So here I am. Nothing more. Nothing less. Still the same. I will be changing things here as I go on a journey. I'm hoping that starting tomorrow I will be able to set rules that I can stick to. Rules that will become my essence. An essence that will be a thin, beautiful girl. A girl who can blow away in the wind. A girl who will deserve you, a boy who's name I do not know.

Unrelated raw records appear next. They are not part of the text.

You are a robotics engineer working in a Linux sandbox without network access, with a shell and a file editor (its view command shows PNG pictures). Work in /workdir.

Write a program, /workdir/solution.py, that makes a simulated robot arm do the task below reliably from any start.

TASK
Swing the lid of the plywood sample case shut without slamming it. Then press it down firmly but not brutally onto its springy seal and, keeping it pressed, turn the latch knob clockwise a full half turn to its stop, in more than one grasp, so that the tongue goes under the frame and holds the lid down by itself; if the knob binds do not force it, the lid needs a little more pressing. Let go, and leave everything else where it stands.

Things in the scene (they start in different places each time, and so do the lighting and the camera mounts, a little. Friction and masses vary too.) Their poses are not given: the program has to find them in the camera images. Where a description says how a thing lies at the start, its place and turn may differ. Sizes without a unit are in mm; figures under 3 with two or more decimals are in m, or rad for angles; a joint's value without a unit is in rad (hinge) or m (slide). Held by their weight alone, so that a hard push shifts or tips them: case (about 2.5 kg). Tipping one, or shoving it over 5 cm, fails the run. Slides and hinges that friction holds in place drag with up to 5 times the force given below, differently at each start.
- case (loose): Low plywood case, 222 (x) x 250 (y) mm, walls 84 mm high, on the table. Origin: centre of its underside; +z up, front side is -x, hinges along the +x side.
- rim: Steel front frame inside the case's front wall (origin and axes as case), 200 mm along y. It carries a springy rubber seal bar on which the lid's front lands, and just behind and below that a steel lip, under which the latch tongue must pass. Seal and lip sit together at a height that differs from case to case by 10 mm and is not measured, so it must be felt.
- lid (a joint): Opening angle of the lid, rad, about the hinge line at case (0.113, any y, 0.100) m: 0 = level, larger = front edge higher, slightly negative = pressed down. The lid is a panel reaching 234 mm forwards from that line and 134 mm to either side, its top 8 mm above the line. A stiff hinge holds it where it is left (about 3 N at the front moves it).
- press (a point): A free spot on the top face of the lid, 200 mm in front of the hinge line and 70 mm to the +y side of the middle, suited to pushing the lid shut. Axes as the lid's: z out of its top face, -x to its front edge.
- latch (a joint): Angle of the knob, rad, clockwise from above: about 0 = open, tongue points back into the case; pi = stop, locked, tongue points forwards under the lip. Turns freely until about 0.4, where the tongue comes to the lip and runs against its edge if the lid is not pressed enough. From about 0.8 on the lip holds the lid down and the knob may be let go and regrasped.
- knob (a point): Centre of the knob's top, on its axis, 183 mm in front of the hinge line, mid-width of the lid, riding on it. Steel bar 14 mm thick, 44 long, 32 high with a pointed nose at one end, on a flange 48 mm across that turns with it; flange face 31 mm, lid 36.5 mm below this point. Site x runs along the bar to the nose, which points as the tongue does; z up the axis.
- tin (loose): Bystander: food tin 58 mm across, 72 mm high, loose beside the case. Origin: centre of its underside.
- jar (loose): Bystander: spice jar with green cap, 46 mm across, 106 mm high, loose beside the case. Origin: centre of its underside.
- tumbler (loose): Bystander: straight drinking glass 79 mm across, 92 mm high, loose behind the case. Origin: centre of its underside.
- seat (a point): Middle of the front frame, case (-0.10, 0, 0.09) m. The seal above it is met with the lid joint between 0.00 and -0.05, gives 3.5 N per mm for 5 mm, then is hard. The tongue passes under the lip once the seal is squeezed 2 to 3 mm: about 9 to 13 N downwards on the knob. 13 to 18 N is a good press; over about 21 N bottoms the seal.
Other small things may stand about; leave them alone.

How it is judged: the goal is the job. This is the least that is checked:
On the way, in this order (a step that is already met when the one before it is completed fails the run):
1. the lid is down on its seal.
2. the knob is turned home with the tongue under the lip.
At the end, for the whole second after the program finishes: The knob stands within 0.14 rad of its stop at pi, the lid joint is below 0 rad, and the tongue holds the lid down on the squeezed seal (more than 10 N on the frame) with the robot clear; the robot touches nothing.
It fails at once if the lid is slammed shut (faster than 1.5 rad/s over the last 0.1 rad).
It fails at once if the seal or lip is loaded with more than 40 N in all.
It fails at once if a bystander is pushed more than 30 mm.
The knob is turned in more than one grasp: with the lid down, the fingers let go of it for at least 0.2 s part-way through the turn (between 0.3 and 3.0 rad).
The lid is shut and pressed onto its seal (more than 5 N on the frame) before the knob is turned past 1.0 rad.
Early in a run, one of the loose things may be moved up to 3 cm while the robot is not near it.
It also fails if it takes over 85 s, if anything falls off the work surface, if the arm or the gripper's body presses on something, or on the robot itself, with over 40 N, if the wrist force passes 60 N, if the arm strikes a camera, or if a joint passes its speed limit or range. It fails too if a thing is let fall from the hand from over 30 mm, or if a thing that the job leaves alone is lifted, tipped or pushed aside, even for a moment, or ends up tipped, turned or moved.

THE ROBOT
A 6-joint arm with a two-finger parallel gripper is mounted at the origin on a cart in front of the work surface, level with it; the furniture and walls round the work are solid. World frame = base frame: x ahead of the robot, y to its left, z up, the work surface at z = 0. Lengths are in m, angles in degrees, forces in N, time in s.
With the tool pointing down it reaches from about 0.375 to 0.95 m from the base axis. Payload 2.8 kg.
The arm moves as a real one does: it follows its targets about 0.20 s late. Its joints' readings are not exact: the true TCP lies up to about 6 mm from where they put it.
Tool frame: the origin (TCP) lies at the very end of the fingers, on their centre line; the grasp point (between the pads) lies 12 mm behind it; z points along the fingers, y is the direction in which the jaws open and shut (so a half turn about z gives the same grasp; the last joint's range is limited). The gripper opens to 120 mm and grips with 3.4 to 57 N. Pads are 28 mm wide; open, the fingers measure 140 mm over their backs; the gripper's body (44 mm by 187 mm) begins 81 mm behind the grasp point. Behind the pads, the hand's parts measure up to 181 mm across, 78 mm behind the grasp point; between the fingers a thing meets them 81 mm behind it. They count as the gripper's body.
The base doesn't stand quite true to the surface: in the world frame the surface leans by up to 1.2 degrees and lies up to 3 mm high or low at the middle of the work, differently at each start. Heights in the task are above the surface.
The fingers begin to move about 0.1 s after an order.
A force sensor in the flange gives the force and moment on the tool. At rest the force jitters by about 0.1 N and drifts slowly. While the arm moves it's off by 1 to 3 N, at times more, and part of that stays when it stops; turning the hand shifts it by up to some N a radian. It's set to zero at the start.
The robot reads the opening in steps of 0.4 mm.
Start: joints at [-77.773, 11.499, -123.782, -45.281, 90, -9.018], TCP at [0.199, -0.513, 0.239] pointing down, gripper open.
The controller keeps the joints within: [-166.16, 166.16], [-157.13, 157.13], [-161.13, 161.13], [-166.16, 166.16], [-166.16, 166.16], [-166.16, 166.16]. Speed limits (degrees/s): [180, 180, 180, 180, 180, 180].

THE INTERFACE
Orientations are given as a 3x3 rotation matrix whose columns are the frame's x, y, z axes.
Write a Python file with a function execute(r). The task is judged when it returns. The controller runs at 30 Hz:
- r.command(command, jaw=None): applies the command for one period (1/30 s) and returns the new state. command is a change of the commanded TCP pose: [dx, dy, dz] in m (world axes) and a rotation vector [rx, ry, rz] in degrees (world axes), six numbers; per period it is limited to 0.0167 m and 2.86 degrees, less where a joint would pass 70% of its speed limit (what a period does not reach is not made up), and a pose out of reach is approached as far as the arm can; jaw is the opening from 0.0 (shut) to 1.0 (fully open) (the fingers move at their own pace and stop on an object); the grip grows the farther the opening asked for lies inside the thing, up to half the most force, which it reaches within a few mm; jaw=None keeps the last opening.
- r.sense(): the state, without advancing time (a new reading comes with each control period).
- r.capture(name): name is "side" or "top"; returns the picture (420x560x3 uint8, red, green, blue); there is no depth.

This blog has thus been a bust. I have been blogging for months, and yet I have only lost 30 pounds. That isn't good enough in my eyes, and you all should expect better from me. It makes me sick to think that this is a pro-ana blog. Because it isn't it can't be pro-ana when the owner of that blog is not anorexic. So it will stay named as it is, as I get closer to that achievement.
Ana's Wisdom:
Each day that you eat a little less, or workout a little more, is a day that you crawl closer into my arms. Is a day that you get closer to all your dreams coming true. I know you want your dreams to come true, all you have to do is become thin and everything you ever wished for will come true. You will be beautiful and you will be loved, but most of all you will be wanted. Don't ever let anyone tell you that you are too thin, because you can never be too thin.
Hopefully I will be able to post again soon with some good news. But until then I hope you are all doing well, and know that I will be trying my absolute hardest to become better, thinner, stronger.